Category: Note To Self

How to Rename Your MacBook

A zsh showing the login time, user name and host name

This is another blog entry in the #ReminderToSelf category.

I got a new MacBook an wanted to change its hast name since I find “Stephan’s Mac” not terribly inspiring.

Since joining the Oceanography department at the University of Bremen (years, nearly two decades ago), I find ocean names are the way to go. — Even more so since I started open water swimming not that long ago.

Here’s what I tried first:

  1. Set the name in the Mac’s system setting under “General” ➙ About:
    The Mac's system setting showing the name of the computer
  2. Set it in the “Sharing” part as well:
    
The Mac's 'Sharing' option to sewt the computer's network name

Interestingly, that didn’t seem to be enough, the command line prompt still showed the computer’s default name.

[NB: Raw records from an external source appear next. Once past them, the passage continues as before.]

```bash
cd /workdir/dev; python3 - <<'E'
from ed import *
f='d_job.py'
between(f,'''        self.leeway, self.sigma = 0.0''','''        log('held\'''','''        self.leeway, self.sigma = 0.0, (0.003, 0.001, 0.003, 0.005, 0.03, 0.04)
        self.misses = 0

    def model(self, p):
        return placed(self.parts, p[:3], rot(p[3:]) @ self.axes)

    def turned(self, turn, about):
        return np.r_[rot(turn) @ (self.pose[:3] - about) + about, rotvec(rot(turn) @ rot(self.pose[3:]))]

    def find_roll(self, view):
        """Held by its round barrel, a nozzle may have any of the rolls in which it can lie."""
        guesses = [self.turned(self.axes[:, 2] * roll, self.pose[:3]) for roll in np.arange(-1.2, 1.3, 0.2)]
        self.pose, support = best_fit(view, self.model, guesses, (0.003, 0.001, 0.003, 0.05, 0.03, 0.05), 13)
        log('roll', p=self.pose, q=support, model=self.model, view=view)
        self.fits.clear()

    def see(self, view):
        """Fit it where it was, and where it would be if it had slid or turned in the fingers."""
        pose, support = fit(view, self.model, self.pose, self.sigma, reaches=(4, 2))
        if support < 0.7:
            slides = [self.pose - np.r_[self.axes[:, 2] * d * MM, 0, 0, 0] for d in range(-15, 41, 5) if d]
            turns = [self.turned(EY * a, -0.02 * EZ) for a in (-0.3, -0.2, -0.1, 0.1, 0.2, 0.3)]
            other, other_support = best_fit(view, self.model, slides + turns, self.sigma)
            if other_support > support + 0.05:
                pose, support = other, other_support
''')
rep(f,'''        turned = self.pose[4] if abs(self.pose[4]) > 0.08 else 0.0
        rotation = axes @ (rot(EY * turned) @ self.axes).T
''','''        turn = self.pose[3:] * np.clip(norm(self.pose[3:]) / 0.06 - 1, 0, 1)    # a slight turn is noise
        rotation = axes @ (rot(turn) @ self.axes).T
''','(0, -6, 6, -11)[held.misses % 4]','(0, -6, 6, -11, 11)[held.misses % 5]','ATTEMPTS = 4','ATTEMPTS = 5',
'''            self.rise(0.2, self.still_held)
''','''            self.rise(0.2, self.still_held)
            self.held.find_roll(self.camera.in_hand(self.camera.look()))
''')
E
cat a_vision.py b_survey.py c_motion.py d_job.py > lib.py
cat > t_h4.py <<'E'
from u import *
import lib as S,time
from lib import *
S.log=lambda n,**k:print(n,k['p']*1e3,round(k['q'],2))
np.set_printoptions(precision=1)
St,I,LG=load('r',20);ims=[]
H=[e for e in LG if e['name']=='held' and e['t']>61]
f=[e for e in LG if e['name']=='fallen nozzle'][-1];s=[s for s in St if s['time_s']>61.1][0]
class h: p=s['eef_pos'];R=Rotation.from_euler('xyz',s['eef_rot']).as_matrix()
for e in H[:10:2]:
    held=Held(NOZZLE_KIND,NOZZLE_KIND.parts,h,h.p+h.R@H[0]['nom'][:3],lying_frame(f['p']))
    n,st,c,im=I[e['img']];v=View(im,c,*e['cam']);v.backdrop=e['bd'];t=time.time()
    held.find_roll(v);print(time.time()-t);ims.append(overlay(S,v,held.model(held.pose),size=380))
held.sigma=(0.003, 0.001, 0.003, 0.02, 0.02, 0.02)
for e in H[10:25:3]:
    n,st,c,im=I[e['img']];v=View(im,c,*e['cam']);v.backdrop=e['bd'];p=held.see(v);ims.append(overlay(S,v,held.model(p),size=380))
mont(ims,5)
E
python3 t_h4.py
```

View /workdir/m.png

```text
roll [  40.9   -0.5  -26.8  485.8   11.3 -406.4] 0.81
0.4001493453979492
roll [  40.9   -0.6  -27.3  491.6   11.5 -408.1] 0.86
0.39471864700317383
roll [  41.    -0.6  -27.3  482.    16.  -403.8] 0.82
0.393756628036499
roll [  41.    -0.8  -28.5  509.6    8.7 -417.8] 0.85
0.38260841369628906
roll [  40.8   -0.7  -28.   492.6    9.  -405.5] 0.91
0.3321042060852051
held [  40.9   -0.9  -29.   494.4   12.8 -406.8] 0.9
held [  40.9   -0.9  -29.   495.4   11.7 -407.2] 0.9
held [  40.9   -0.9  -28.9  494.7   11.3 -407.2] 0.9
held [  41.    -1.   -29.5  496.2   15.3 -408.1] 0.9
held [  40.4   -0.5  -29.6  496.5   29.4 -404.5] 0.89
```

However, there’s a command line tool that allows setting these kinds of information `scutil’:

> scutil --get HostName
atlantic
> scutil --get ComputerName
atlantic
> scutil --get HostName
atlantic

This command can also set these names by using --set instead of --get.

Adressing a node in XML

This is another note to my future self. For a project, I wanted to address a given XML node of which I knew the name with something that resembled a path in a folder structure.

Let’s say the XML file in question is this completely contrived example in a file called ‘file.xml’:

<project>
  <test>
    <configuration>
      <url>
        http://example.com/test-system/
      </url>
      <parameters>
        <some_parameter>0</some_parameter>
        <another_parameter>1</another_parameter>
        <token>some_token_or_other</token>
        <answer>fortytwo</answer>
      </parameters>
    </configuration>
  </test>
</project>

I needed to reference a node in this file in a format like a path in the directory structure, I.e. like ‘~/tmp/somefile.txt’ for a file ‘somefile.txt’ inside ‘tmp’ in the user’s home directory.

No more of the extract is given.